Страница 12 из 17
– Вот, не отгони коней, ни один бы не ушел.
Девушка вбежала в лес и упала. Она часто и хрипло дышала, худое тело ее дергалось. Немного отдышавшись, подняла голову, увидала вокруг себя воев, быстро села, собралась в комочек и, одним движением распустив косу, прикрыла наготу густыми рыжими волосами. Продолжая часто дышать открытым ртом, обводила испуганным взглядом окружающих. Один из ополченцев, оставшийся на коне, выехал в поле, подобрал рубашку и бросил ее девушке. Быстрым, каким-то кошачьим движением она оделась, перебросив волосы на грудь, начала быстро заплетать косу. Худенькое личико с конопушками на носу оставалось недоверчивым, настороженным и испуганным.

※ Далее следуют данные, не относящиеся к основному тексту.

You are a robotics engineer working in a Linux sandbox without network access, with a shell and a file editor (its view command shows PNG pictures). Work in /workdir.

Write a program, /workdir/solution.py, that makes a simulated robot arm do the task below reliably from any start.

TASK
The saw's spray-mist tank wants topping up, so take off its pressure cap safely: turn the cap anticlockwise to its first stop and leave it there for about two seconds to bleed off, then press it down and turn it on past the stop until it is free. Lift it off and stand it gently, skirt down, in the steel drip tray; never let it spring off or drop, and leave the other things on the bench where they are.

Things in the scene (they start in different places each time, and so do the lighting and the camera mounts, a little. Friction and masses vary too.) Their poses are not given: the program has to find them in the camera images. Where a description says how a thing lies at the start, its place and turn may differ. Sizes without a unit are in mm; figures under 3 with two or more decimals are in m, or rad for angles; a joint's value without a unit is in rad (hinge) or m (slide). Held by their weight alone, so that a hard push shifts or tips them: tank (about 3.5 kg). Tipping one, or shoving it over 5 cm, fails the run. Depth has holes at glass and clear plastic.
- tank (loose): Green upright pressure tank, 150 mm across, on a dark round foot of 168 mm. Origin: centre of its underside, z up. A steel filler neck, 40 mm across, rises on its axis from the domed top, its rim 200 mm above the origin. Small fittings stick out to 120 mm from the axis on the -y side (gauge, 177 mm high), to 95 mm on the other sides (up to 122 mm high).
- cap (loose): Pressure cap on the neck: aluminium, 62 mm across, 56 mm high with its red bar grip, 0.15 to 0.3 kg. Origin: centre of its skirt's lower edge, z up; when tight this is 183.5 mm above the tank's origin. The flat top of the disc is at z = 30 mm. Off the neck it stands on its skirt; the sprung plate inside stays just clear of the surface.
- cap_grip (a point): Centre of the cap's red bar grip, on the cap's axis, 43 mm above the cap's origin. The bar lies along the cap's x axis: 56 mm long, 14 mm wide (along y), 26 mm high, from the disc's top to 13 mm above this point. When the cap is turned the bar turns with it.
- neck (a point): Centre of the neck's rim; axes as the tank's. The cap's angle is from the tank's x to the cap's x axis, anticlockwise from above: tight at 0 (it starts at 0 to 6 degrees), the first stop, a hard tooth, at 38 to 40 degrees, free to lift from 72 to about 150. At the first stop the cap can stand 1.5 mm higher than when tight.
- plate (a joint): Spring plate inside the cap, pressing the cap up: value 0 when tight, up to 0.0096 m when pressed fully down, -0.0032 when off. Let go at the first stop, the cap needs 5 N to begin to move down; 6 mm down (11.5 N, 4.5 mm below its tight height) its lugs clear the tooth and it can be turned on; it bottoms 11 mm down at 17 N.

Кривой подошел поближе, нагнулся к ней: девушка испуганно отодвинулась.
– Как тебя звать, девица?
– Фёшкой.
– Откуда ты?
– Из Питомшей. – Девушка вдруг преобразилась, встала на колени, молитвенно сложила руки и сквозь слезы заголосила:
– Дяденька! Люди добрые! Боярин! В Питомши пойдемте. Татары нас побили. Может, кто живой остался. Бабушка там, да тетка Василиса. Родненькие, помогите! – Она умолкла, слезы струйками бежали по лицу.
– А татары уехали?
– Уехали. Все уехали и меня увезли.
Кривой обратился к Юрше:
– Ну что ж, десятник, полем ехать нельзя, на крымцев нарвемся. Пошли в объезд лесом. До Питомшей версты две, по пути нам.
Фёшка обрадовалась и побежала, скоро ее потеряли из виду.
Деревня Питомши, хотя и находилась на Диком Поле, все ж числилась за Скопинским воеводством. На берегу речушки рассыпалось шесть курных изб, седьмая несколько в стороне – побольше других, с высоким позолоченным крестом на князьке – Божий дом.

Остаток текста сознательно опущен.